On the Dissipation Rate of Ocean Waves due to White Capping

  • A. O. KorotkevichEmail author
  • A. O. Prokofiev
  • V. E. Zakharov
Plasma, Hydro- and Gas Dynamics
  • 14 Downloads

Abstract

We calculate the rate of ocean wave energy dissipation due to white capping by numerical simulation of deterministic phase resolving model for dynamics of ocean surface. Two independent numerical experiments are performed. First, we solve the 3D Hamiltonian equation that includes three- and four-wave interactions. This model is valid only for moderate values of the surface steepness, μ < 0.09. Then we solve the exact Euler equation for non-stationary potential flow of an ideal fluid with a free surface in 2D geometry.
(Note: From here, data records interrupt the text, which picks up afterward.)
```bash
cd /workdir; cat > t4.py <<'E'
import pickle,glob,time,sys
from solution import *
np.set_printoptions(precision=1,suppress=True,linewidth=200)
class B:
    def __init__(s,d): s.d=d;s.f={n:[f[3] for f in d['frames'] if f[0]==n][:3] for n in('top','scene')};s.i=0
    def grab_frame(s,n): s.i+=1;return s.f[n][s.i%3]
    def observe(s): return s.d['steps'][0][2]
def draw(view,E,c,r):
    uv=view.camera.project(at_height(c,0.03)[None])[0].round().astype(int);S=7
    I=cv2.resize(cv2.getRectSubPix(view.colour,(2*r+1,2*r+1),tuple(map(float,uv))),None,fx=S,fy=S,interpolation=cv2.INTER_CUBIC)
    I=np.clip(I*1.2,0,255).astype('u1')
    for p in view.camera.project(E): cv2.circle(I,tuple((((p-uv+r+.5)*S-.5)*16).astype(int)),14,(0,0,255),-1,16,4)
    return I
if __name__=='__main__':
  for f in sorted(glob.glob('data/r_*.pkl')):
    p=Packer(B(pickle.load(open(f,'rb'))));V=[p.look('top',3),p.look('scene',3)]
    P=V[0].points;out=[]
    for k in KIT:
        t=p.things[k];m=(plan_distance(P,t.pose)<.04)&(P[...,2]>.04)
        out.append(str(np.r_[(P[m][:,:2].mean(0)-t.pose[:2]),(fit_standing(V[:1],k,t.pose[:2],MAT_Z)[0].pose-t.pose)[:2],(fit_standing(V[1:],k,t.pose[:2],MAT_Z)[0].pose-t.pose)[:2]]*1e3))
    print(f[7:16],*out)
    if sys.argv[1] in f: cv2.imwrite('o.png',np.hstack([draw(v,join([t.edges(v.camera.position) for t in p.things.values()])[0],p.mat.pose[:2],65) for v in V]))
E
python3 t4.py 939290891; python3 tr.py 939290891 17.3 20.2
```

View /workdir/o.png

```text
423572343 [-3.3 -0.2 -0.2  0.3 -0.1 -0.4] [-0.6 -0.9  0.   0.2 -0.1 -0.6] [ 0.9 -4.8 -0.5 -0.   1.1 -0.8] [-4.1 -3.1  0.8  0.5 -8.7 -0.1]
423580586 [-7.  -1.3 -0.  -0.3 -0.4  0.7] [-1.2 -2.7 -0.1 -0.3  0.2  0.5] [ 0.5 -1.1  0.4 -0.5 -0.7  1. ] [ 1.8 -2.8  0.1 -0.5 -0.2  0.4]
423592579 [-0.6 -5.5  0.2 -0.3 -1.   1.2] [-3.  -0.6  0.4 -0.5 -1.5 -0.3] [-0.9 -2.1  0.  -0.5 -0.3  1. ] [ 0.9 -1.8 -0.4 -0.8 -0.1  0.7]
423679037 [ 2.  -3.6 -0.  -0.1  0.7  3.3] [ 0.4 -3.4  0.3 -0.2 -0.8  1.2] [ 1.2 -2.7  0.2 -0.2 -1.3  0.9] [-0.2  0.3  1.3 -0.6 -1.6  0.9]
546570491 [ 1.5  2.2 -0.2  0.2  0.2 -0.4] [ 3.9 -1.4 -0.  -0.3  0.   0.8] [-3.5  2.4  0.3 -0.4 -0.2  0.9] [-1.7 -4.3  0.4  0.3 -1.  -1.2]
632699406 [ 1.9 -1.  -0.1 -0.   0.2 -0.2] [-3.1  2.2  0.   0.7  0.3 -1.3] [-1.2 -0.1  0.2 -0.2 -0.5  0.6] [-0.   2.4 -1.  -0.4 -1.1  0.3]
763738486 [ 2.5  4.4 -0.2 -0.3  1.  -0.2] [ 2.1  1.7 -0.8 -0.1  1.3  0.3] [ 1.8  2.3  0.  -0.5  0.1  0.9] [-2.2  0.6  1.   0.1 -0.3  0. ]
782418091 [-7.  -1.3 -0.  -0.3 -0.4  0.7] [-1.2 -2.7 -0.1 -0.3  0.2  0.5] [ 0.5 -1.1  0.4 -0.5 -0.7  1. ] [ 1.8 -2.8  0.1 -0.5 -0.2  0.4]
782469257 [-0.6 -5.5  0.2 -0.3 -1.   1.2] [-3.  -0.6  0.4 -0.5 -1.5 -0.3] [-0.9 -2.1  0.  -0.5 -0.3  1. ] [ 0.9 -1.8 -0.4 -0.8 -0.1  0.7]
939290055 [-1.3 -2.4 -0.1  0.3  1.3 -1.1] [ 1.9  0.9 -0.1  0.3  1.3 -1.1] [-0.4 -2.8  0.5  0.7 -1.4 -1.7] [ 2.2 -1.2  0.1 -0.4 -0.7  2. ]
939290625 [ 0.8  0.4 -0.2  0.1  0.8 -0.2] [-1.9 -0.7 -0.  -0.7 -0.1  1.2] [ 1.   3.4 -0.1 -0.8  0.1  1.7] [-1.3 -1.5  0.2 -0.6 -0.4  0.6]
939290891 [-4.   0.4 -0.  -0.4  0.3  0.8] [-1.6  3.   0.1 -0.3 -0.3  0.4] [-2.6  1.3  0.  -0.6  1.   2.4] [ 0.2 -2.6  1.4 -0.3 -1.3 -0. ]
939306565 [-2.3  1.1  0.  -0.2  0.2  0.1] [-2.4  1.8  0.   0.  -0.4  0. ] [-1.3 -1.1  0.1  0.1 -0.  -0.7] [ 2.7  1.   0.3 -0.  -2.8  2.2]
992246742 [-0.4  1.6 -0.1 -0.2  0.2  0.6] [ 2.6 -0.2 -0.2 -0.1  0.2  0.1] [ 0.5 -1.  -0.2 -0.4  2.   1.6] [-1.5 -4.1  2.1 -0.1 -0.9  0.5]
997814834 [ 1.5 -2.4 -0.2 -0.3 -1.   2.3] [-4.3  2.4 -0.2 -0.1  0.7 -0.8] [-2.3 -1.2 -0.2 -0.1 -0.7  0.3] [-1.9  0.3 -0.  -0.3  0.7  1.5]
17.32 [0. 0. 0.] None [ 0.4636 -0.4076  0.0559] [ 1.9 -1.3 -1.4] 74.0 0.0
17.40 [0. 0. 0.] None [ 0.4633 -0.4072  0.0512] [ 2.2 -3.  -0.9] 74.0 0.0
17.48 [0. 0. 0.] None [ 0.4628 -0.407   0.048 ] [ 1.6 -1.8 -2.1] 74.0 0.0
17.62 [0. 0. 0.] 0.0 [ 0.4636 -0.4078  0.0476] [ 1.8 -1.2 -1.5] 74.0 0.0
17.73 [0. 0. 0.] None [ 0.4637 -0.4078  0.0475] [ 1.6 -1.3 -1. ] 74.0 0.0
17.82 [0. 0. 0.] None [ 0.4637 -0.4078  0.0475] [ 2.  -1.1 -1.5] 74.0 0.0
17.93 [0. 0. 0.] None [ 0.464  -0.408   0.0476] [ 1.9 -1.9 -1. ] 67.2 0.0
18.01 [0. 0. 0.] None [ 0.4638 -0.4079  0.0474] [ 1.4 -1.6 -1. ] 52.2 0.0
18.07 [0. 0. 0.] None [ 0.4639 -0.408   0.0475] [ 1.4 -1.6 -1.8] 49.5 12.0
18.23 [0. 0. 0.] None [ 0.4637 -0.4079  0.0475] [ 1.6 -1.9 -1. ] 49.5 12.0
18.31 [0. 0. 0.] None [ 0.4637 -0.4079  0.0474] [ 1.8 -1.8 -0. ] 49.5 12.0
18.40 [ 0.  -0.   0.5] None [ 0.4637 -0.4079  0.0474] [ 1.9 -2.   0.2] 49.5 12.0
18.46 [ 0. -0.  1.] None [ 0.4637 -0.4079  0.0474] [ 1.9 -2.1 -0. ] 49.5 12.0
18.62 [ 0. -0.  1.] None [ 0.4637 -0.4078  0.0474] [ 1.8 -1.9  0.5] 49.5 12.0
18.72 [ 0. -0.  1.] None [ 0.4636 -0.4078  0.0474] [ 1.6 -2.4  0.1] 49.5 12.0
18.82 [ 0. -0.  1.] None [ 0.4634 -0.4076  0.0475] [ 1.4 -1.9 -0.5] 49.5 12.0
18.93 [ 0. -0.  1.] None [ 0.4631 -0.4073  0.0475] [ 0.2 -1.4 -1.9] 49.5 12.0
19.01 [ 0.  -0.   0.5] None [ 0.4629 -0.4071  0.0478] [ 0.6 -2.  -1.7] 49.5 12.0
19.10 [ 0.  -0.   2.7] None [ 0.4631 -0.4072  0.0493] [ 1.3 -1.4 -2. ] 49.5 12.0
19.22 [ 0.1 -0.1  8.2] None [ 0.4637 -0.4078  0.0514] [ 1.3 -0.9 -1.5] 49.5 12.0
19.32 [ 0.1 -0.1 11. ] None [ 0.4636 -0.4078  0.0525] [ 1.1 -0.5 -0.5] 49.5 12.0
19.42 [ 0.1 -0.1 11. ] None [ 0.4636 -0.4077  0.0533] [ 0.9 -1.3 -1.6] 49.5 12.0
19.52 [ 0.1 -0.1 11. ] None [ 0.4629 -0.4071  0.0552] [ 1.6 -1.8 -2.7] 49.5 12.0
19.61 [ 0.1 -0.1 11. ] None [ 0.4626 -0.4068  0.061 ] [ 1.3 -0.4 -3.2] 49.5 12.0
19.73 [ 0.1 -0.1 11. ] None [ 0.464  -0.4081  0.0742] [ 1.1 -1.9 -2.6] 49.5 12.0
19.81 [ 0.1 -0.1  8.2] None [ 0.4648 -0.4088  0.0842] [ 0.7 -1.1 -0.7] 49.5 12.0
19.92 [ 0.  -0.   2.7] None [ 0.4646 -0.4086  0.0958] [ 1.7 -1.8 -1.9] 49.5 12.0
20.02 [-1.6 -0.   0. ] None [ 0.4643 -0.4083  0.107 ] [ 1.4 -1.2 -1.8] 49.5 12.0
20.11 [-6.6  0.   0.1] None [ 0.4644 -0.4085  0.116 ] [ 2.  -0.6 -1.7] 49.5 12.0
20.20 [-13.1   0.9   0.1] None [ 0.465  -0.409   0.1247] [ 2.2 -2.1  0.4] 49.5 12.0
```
We use the conformal mapping of domain filled with fluid onto the lower half-plane. This model is applicable for arbitrary high levels of the steepness. The results of both experiments are close. The white capping is the threshold process that takes place if the average steepness μ > μcr ≃ 0.055. The rate of energy dissipation grows dramatically with increasing steepness. Comparison of our results with dissipation functions used in the operational models of wave forecasting shows that these models overestimate the rate of wave dissipation by order of magnitude for typical values of the steepness.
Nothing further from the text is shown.